Serge ne répond pas. Brusquement, il se lève, rattrapant de justesse le guéridon qu’il a failli renverser.

–Voulez-vous m’accorder la main de votre fille ? Je vous jure de la rendre heureuse! 

Antonio et Natalina se regardent.

–Elle est bien trop jeune. Elle n’a que seize ans ! Et puis vous vous connaissez à peine.

Antonio a haussé le ton. Il imagine mal sa fille unique partir vivre dans une ville lointaine avec un inconnu.

–Presque dix-sept, papa. Avec maman vous vous êtes rencontrés au même âge ! 

Raphaëlle se tient debout aux côtés de Serge, les joues rouges, les yeux brillants.

–C’était différent. Nos familles se connaissaient et puis nous avons attendu, nous nous sommes fréquentés pendant plus de deuxans.

–Madame, nous sommes en guerre, il peut se passer tant de choses ! Nous ne supporterions pas de vivre trop longtemps éloignés l’un de l’autre.

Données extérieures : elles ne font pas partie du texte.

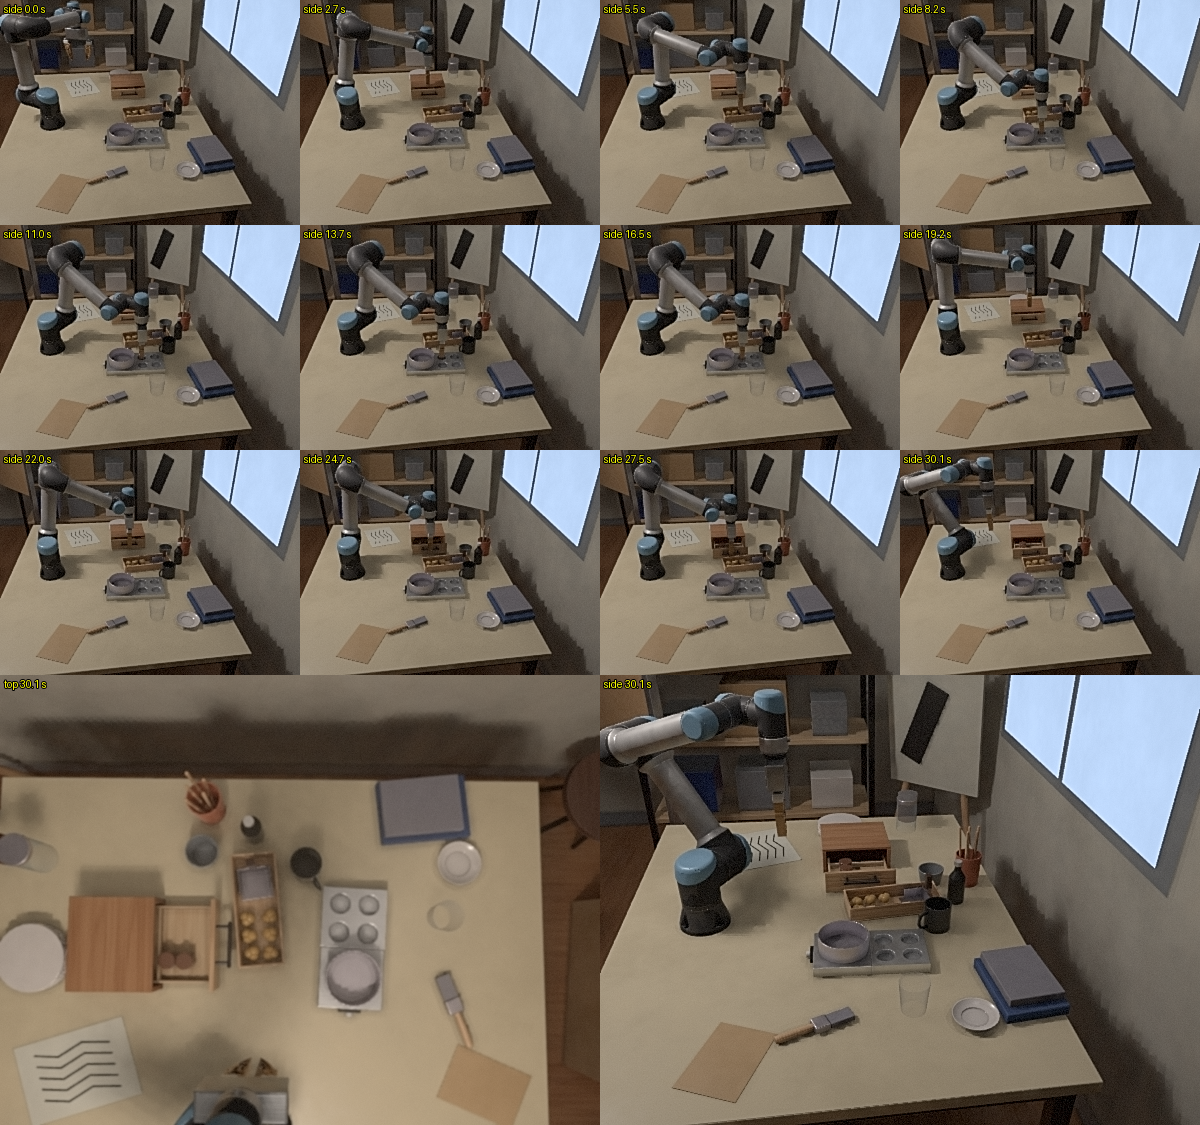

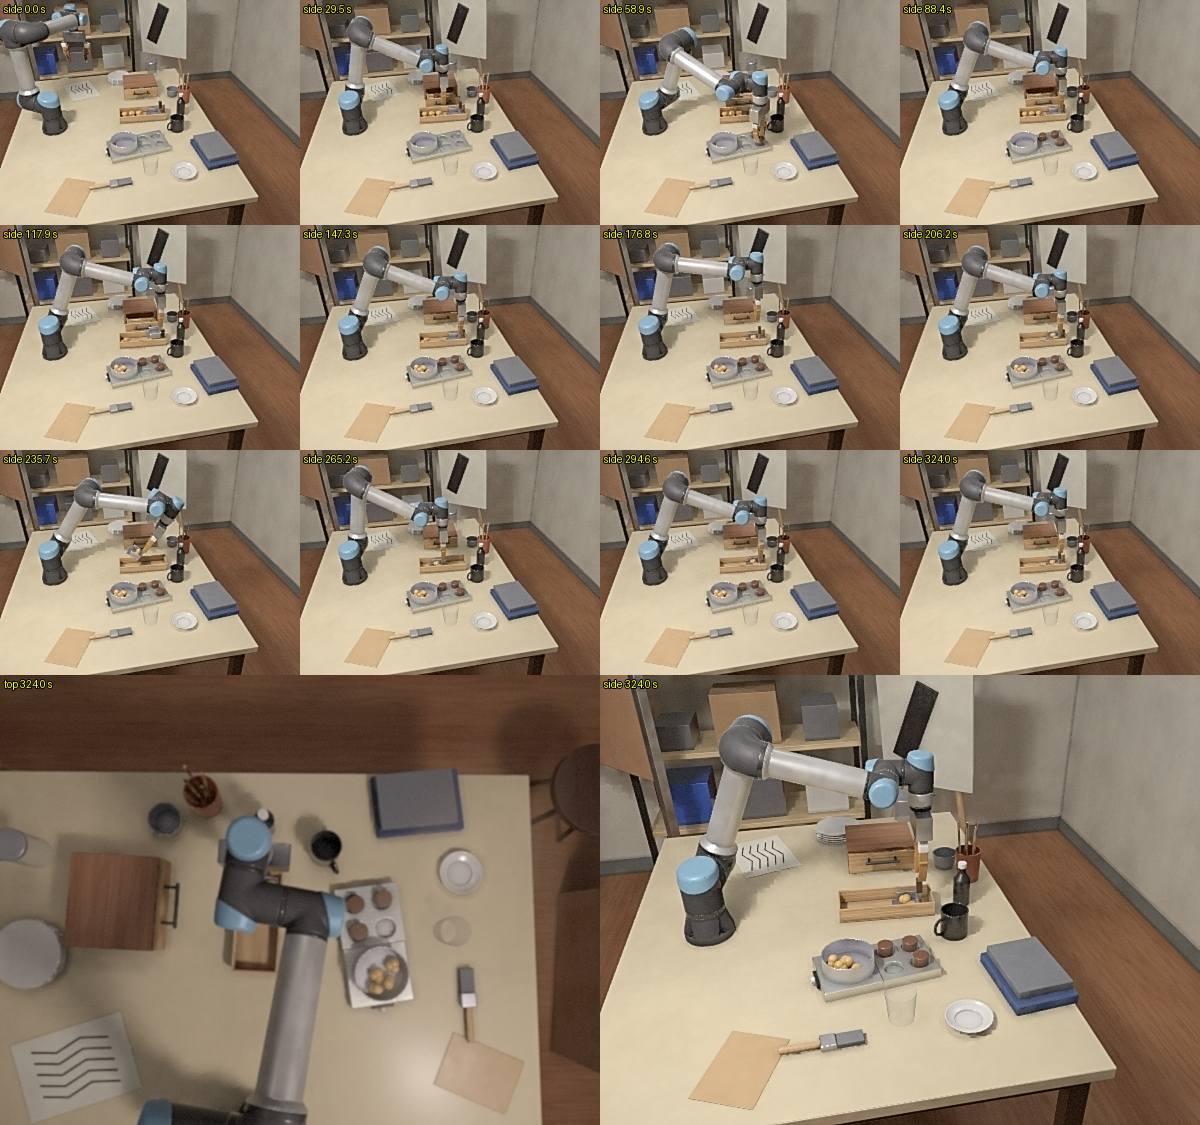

Votre fille ne manquera de rien, je vous le promets. Et puis, nous aurons un grand appartement, vous pourrez lui rendre visite aussi souvent que vous le voudrez.

–Maman, papa, la vie est si courte ! 

Raphaëlle a pris la main de Serge.

–Raffa, tu vas partir siloin…

Antonio hoche la tête. Sa fille a un sacré tempérament, tout comme Natalina. Il aurait préféré qu’elle rencontre quelqu’un de la communauté. D’un autre côté, elle a toujours été différente, le nez dans les livres. Il aurait bien aimé qu’elle fasse des études, qu’elle devienne institutrice, pourquoi pas professeur, ils en avaient les moyens. Natalina a insisté pour la prendre avec elle au salon de coiffure. Il a cédé comme d’habitude. Serge n’a pas tort. Si l’Italie entre en guerre aux côtés de l’Allemagne la situation risque de devenir très difficile pour les Italiens vivant en France. Natalina a la nationalité française mais lui risque de perdre son travail.

–Papa, nous nous aimons, et Serge a une bonne situation. Vous viendrez nous voir souvent.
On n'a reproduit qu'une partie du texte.